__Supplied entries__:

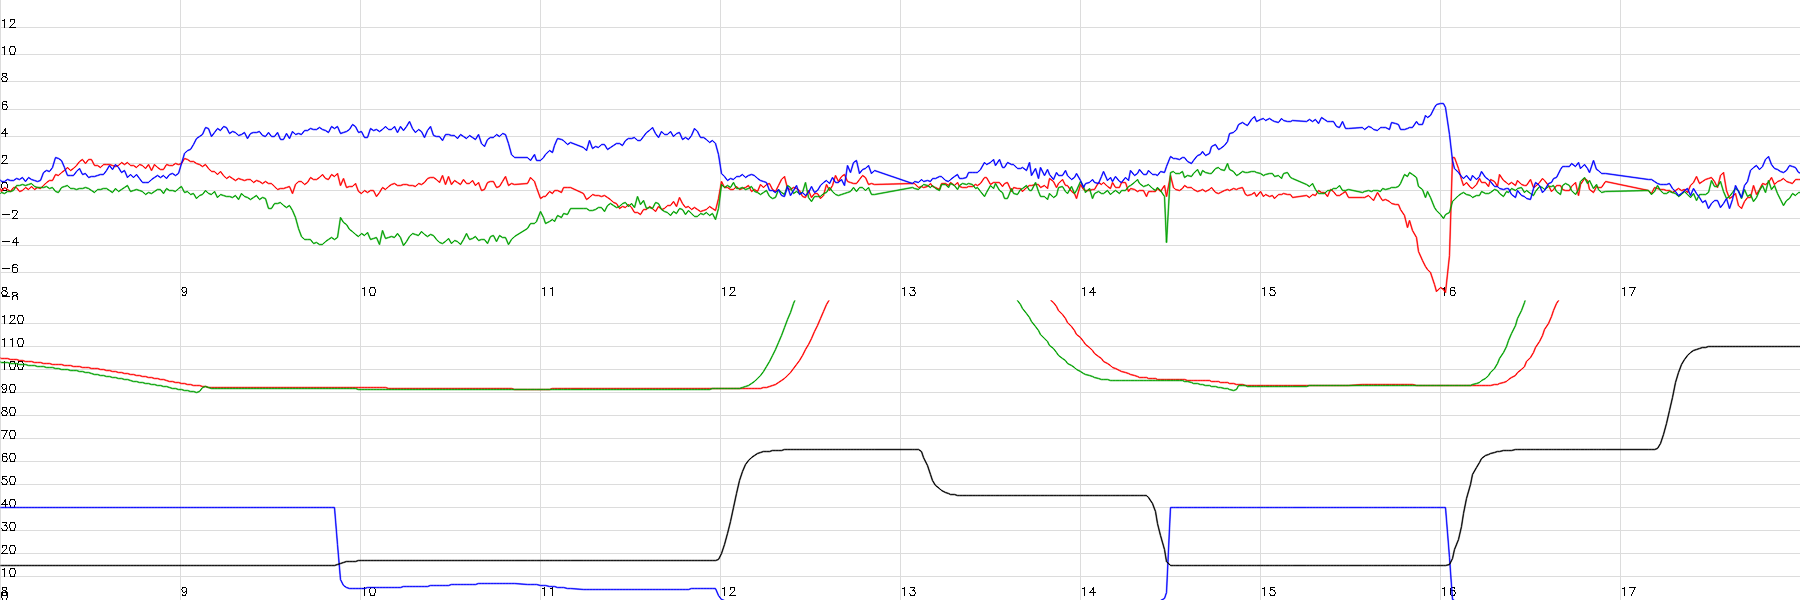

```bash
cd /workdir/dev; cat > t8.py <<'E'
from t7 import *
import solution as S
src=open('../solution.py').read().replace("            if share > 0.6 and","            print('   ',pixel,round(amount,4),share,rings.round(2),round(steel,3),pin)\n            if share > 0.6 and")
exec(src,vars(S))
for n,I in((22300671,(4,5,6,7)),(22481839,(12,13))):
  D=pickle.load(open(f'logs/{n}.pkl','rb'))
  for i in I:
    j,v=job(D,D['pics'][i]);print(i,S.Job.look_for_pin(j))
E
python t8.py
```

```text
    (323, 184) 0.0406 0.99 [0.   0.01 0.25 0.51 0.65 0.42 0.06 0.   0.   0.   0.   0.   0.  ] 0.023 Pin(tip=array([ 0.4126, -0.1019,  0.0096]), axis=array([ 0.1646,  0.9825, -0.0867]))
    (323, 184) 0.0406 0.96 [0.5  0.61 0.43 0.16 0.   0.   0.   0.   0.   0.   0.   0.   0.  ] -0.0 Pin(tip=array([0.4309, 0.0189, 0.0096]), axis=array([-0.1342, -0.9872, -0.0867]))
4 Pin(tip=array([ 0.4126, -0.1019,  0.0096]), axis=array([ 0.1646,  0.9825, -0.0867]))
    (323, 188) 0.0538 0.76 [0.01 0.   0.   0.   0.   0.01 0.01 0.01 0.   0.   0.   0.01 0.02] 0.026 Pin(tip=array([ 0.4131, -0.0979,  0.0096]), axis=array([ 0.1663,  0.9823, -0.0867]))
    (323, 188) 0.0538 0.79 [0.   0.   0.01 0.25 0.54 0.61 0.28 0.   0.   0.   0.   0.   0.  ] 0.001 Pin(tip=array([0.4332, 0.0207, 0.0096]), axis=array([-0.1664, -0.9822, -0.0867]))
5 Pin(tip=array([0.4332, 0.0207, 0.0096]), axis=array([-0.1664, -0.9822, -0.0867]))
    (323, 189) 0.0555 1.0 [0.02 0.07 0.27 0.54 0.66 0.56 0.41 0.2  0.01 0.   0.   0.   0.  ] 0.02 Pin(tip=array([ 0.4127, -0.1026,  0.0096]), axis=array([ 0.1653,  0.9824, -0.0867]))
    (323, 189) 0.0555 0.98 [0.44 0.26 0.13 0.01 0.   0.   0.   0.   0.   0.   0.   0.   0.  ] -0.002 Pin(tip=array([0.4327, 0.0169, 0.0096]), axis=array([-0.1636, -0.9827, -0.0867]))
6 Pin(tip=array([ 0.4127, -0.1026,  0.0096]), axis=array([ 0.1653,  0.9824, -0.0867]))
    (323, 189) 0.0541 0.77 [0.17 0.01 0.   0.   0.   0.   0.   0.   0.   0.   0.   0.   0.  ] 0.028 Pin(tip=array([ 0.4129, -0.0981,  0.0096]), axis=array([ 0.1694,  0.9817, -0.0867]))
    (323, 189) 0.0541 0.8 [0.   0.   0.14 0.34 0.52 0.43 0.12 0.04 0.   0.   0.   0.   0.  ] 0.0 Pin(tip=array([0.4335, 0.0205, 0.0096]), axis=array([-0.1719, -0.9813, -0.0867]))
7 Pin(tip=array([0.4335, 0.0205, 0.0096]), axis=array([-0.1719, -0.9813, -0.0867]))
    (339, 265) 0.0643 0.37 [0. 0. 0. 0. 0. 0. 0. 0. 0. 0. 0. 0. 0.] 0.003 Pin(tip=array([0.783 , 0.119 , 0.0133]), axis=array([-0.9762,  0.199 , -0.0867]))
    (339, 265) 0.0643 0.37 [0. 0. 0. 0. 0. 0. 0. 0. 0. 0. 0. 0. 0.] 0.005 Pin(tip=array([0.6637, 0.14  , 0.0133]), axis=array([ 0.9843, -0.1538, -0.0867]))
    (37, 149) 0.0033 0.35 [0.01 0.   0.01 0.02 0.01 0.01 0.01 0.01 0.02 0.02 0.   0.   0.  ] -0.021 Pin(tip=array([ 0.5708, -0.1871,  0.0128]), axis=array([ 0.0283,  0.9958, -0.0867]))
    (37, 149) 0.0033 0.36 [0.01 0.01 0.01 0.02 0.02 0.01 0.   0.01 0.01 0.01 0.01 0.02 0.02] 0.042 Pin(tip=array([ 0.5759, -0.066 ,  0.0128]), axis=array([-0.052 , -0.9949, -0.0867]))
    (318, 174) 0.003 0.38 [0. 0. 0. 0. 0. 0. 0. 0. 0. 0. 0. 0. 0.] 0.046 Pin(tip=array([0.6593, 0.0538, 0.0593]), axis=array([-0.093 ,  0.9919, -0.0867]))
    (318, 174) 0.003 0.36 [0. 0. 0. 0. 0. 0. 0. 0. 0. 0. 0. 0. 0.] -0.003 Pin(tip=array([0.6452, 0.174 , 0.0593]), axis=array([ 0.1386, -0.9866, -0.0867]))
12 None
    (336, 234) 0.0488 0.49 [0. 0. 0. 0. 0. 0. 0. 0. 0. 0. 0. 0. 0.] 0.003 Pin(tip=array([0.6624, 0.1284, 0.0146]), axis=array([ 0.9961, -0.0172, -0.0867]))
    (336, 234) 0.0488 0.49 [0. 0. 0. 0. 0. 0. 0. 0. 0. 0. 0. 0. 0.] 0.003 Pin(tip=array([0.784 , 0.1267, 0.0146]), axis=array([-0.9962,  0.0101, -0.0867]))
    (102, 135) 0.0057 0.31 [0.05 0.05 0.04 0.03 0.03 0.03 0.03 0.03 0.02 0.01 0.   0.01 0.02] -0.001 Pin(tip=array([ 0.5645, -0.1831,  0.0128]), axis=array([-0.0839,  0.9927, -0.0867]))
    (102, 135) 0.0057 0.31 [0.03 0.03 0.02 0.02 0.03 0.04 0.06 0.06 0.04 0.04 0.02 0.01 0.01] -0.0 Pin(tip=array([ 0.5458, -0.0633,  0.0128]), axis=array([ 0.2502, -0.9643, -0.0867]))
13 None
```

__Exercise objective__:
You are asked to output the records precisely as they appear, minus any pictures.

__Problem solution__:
```bash
cd /workdir/dev; cat > t8.py <<'E'
from t7 import *
import solution as S
src=open('../solution.py').read().replace("            if share > 0.6 and","            print('   ',pixel,round(amount,4),share,rings.round(2),round(steel,3),pin)\n            if share > 0.6 and")
exec(src,vars(S))
for n,I in((22300671,(4,5,6,7)),(22481839,(12,13))):
  D=pickle.load(open(f'logs/{n}.pkl','rb'))
  for i in I:
    j,v=job(D,D['pics'][i]);print(i,S.Job.look_for_pin(j))
E
python t8.py
```

```text
    (323, 184) 0.0406 0.99 [0.   0.01 0.25 0.51 0.65 0.42 0.06 0.   0.   0.   0.   0.   0.  ] 0.023 Pin(tip=array([ 0.4126, -0.1019,  0.0096]), axis=array([ 0.1646,  0.9825, -0.0867]))
    (323, 184) 0.0406 0.96 [0.5  0.61 0.43 0.16 0.   0.   0.   0.   0.   0.   0.   0.   0.  ] -0.0 Pin(tip=array([0.4309, 0.0189, 0.0096]), axis=array([-0.1342, -0.9872, -0.0867]))
4 Pin(tip=array([ 0.4126, -0.1019,  0.0096]), axis=array([ 0.1646,  0.9825, -0.0867]))
    (323, 188) 0.0538 0.76 [0.01 0.   0.   0.   0.   0.01 0.01 0.01 0.   0.   0.   0.01 0.02] 0.026 Pin(tip=array([ 0.4131, -0.0979,  0.0096]), axis=array([ 0.1663,  0.9823, -0.0867]))
    (323, 188) 0.0538 0.79 [0.   0.   0.01 0.25 0.54 0.61 0.28 0.   0.   0.   0.   0.   0.  ] 0.001 Pin(tip=array([0.4332, 0.0207, 0.0096]), axis=array([-0.1664, -0.9822, -0.0867]))
5 Pin(tip=array([0.4332, 0.0207, 0.0096]), axis=array([-0.1664, -0.9822, -0.0867]))
    (323, 189) 0.0555 1.0 [0.02 0.07 0.27 0.54 0.66 0.56 0.41 0.2  0.01 0.   0.   0.   0.  ] 0.02 Pin(tip=array([ 0.4127, -0.1026,  0.0096]), axis=array([ 0.1653,  0.9824, -0.0867]))
    (323, 189) 0.0555 0.98 [0.44 0.26 0.13 0.01 0.   0.   0.   0.   0.   0.   0.   0.   0.  ] -0.002 Pin(tip=array([0.4327, 0.0169, 0.0096]), axis=array([-0.1636, -0.9827, -0.0867]))
6 Pin(tip=array([ 0.4127, -0.1026,  0.0096]), axis=array([ 0.1653,  0.9824, -0.0867]))
    (323, 189) 0.0541 0.77 [0.17 0.01 0.   0.   0.   0.   0.   0.   0.   0.   0.   0.   0.  ] 0.028 Pin(tip=array([ 0.4129, -0.0981,  0.0096]), axis=array([ 0.1694,  0.9817, -0.0867]))
    (323, 189) 0.0541 0.8 [0.   0.   0.14 0.34 0.52 0.43 0.12 0.04 0.   0.   0.   0.   0.  ] 0.0 Pin(tip=array([0.4335, 0.0205, 0.0096]), axis=array([-0.1719, -0.9813, -0.0867]))
7 Pin(tip=array([0.4335, 0.0205, 0.0096]), axis=array([-0.1719, -0.9813, -0.0867]))
    (339, 265) 0.0643 0.37 [0. 0. 0. 0. 0. 0. 0. 0. 0. 0. 0. 0. 0.] 0.003 Pin(tip=array([0.783 , 0.119 , 0.0133]), axis=array([-0.9762,  0.199 , -0.0867]))
    (339, 265) 0.0643 0.37 [0. 0. 0. 0. 0. 0. 0. 0. 0. 0. 0. 0. 0.] 0.005 Pin(tip=array([0.6637, 0.14  , 0.0133]), axis=array([ 0.9843, -0.1538, -0.0867]))
    (37, 149) 0.0033 0.35 [0.01 0.   0.01 0.02 0.01 0.01 0.01 0.01 0.02 0.02 0.   0.   0.  ] -0.021 Pin(tip=array([ 0.5708, -0.1871,  0.0128]), axis=array([ 0.0283,  0.9958, -0.0867]))
    (37, 149) 0.0033 0.36 [0.01 0.01 0.01 0.02 0.02 0.01 0.   0.01 0.01 0.01 0.01 0.02 0.02] 0.042 Pin(tip=array([ 0.5759, -0.066 ,  0.0128]), axis=array([-0.052 , -0.9949, -0.0867]))
    (318, 174) 0.003 0.38 [0. 0. 0. 0. 0. 0. 0. 0. 0. 0. 0. 0. 0.] 0.046 Pin(tip=array([0.6593, 0.0538, 0.0593]), axis=array([-0.093 ,  0.9919, -0.0867]))
    (318, 174) 0.003 0.36 [0. 0. 0. 0. 0. 0. 0. 0. 0. 0. 0. 0. 0.] -0.003 Pin(tip=array([0.6452, 0.174 , 0.0593]), axis=array([ 0.1386, -0.9866, -0.0867]))
12 None
    (336, 234) 0.0488 0.49 [0. 0. 0. 0. 0. 0. 0. 0. 0. 0. 0. 0. 0.] 0.003 Pin(tip=array([0.6624, 0.1284, 0.0146]), axis=array([ 0.9961, -0.0172, -0.0867]))
    (336, 234) 0.0488 0.49 [0. 0. 0. 0. 0. 0. 0. 0. 0. 0. 0. 0. 0.] 0.003 Pin(tip=array([0.784 , 0.1267, 0.0146]), axis=array([-0.9962,  0.0101, -0.0867]))
    (102, 135) 0.0057 0.31 [0.05 0.05 0.04 0.03 0.03 0.03 0.03 0.03 0.02 0.01 0.   0.01 0.02] -0.001 Pin(tip=array([ 0.5645, -0.1831,  0.0128]), axis=array([-0.0839,  0.9927, -0.0867]))
    (102, 135) 0.0057 0.31 [0.03 0.03 0.02 0.02 0.03 0.04 0.06 0.06 0.04 0.04 0.02 0.01 0.01] -0.0 Pin(tip=array([ 0.5458, -0.0633,  0.0128]), axis=array([ 0.2502, -0.9643, -0.0867]))
13 None
```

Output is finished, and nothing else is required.